Only four years ago, it was a challenge for Brett Hall to get out of bed, let alone leave his home.
The then 16-year-old had trouble making friends, lacked the confidence to go out, and was often anxious, lonely and isolated.
Brett was living with a new diagnosis of autism spectrum disorder (ASD) and significant anxiety due to gender dysphoria – the distress caused by a mismatch between his biological sex and his gender identity.
“I was often lonely, I didn’t have friends, it was very hard for me at school, I was dealing with a lot with gender dysphoria,” said Brett, 20, a trans man of Kingswood, South Australia.
But today, thanks to his own determination, his caring family and a range of supports funded through the NDIS, Brett has a new circle of friends, is out and about in his community, and is feeling more positive about his identity, his life and his future.
“The NDIS has been really good for me, it’s put me in touch with people who have helped expand my social skills and confidence in myself,” he said.
Brett wants to share his story to help raise awareness of the challenges faced by people like himself.
“I think it’s important to raise awareness but also it gives people who are affected by it a chance to speak up and be able to go ‘OK, this is me, I’m like this person’,” he said.
Brett has a message for other young trans and gender diverse people.
“I would probably say, you’ve got all the time in the world, you can learn to love yourself, just be yourself,” he said.
Brett is now a proud member of the LGBTIQA+ community, enjoys socialising and sometimes going out for coffee, and is busy learning new life skills.
He attends Autism SA’s Next Step program, funded through the NDIS School Leaver Employment Support program, which helps him to build skills through a range of workshops and activities.
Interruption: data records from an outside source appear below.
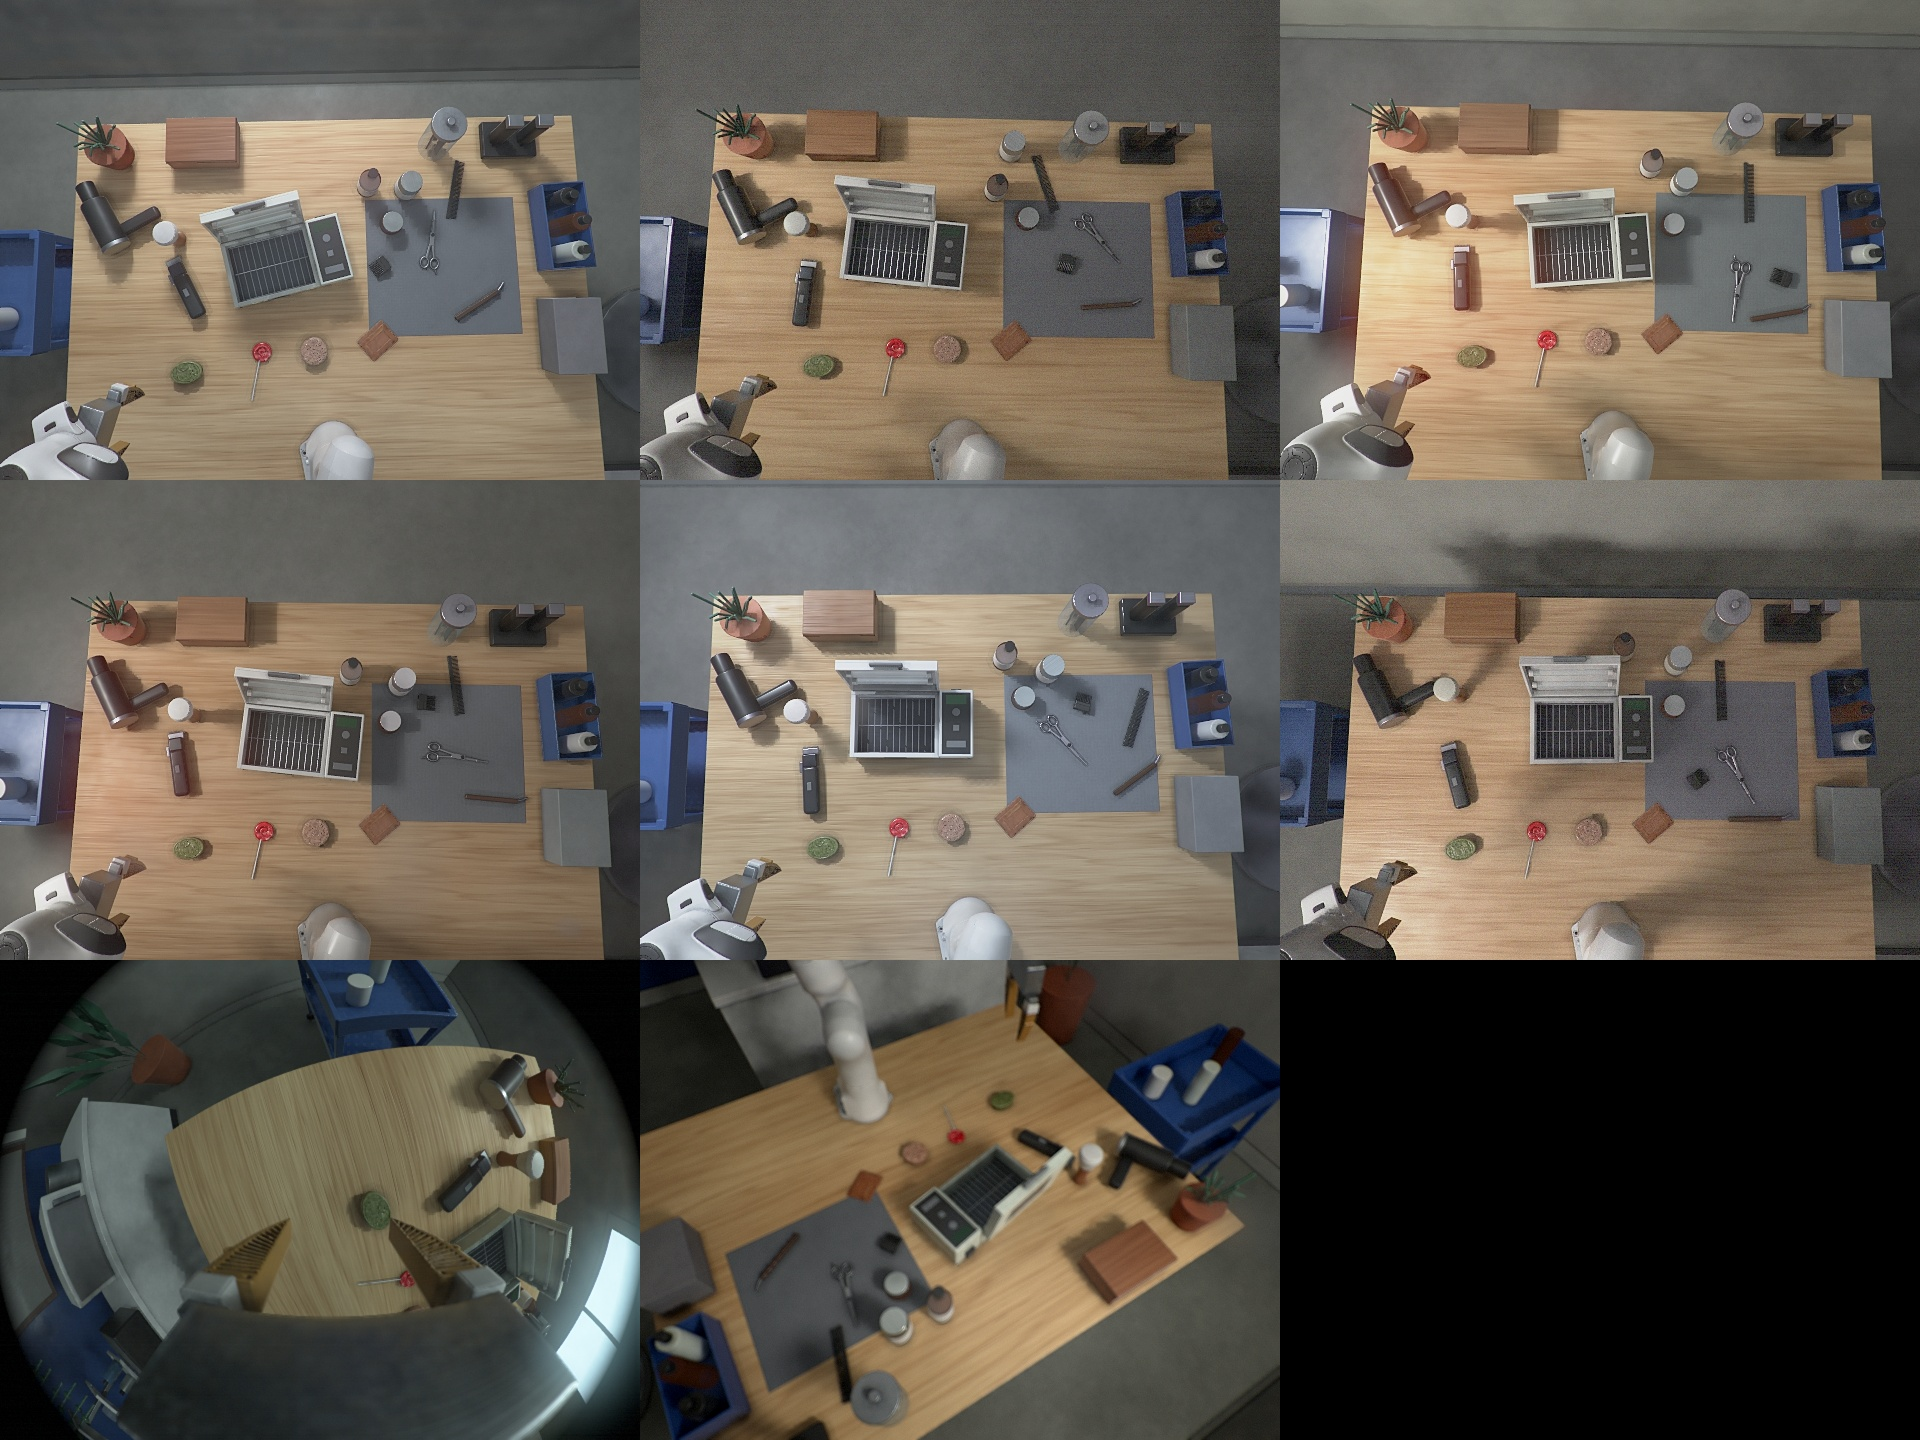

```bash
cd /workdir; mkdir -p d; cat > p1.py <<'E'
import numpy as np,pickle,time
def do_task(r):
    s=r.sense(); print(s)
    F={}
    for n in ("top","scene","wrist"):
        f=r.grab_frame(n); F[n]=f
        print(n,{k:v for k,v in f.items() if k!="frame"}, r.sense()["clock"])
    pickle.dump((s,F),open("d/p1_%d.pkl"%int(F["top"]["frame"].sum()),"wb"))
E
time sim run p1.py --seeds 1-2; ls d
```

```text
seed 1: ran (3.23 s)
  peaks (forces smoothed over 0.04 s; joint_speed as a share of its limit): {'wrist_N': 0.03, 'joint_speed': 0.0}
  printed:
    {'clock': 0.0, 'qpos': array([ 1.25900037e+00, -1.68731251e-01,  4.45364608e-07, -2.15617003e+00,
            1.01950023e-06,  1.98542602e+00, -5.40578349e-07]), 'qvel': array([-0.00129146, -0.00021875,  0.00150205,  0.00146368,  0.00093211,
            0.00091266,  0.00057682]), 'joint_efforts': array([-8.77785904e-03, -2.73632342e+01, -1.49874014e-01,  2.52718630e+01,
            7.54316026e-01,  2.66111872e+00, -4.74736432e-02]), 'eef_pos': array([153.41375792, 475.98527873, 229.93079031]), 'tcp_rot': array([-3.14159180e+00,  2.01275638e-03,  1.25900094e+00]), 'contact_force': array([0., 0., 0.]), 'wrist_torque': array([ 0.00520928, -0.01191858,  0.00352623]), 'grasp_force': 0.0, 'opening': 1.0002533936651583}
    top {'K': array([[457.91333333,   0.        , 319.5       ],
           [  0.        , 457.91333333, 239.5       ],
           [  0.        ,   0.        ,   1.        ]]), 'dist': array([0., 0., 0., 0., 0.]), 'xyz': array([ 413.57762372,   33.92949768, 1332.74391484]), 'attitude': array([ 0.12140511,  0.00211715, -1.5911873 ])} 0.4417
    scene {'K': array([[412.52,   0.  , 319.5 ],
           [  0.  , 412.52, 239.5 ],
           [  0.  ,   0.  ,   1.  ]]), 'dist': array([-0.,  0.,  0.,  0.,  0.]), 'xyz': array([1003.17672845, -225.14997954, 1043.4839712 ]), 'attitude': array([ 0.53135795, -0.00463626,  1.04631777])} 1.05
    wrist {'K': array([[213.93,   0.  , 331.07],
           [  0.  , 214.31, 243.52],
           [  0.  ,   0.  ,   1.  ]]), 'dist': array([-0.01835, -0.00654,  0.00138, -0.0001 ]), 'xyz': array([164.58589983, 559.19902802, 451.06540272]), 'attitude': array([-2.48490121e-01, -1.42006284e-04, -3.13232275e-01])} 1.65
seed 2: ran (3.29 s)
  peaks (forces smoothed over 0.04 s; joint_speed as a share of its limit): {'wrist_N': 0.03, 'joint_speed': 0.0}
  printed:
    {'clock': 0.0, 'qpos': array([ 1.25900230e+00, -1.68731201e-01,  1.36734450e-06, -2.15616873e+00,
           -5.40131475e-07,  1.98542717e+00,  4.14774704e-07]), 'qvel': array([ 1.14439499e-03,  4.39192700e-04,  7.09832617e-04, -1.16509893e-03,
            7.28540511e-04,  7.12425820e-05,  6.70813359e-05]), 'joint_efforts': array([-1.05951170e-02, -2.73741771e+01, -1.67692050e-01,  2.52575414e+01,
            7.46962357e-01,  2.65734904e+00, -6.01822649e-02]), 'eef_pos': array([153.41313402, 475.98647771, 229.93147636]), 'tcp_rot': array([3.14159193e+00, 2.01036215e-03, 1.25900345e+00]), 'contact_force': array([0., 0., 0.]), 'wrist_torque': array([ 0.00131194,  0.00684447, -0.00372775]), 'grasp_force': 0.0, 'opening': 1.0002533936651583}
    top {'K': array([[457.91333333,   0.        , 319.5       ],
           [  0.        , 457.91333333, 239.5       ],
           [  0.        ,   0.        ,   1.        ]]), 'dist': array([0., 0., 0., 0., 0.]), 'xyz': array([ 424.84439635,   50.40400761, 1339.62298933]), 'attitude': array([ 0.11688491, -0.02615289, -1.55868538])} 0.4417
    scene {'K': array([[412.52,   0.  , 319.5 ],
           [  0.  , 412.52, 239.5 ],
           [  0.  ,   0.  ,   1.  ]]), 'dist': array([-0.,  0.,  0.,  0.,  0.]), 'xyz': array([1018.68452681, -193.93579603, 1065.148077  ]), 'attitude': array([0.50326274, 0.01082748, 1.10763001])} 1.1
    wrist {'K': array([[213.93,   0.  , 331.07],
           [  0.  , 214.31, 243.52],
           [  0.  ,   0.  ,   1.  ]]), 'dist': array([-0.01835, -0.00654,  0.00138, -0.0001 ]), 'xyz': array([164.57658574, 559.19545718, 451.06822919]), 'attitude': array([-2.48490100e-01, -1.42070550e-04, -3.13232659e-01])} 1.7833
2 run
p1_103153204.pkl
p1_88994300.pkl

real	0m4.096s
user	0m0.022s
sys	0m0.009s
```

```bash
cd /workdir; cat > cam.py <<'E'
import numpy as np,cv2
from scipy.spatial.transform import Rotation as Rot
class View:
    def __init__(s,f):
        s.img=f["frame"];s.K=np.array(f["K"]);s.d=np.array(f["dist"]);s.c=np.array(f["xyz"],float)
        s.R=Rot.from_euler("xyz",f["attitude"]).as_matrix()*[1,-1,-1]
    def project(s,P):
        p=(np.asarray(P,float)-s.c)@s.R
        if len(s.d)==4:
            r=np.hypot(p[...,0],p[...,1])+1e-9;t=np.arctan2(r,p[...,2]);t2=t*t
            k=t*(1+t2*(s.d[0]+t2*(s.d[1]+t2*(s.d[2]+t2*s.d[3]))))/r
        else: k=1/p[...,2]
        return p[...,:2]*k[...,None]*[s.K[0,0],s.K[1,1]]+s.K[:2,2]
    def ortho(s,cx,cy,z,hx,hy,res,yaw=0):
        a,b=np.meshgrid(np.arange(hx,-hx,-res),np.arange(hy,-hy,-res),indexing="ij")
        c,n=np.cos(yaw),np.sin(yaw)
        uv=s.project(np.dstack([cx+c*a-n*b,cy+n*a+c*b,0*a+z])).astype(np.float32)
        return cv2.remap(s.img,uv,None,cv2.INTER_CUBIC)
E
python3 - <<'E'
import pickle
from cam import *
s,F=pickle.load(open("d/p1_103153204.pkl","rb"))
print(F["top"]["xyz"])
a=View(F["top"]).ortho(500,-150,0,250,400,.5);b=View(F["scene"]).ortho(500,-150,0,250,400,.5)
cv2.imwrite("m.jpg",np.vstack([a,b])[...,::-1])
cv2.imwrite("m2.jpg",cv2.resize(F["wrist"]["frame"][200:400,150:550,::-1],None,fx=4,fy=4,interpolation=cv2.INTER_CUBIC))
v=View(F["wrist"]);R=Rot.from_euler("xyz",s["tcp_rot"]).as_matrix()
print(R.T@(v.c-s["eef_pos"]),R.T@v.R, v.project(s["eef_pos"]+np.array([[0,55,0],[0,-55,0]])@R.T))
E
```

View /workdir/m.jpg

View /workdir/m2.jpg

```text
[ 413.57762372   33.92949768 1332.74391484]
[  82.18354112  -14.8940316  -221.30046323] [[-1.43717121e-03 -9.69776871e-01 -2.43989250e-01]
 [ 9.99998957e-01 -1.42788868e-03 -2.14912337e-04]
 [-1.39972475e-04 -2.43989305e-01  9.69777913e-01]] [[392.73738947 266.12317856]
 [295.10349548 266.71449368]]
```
Brett has gained enough confidence to travel independently to attend the program. He hopes to start a university foundational studies course next year.
“I’m feeling like I’m doing pretty well now,” said Brett, who also lives with significant health problems and pain caused by Crohn’s disease and low muscle tone.
“I’ve made friends with people through the Next Step program and I feel like I’m able to connect with them. I’m a lot more confident and a lot less lonely than I used to be, though I do still have my down days. Gender dysphoria doesn’t disappear so I think we can expect those days every so often, but I’m looking forward to starting Uni.”
Brett and his father Jason Hall believe a key part to Brett’s newfound confidence is support from people with lived experience of gender diversity.
NDIS support workers from within the LGBTIQA+ community have helped Brett on his trans journey.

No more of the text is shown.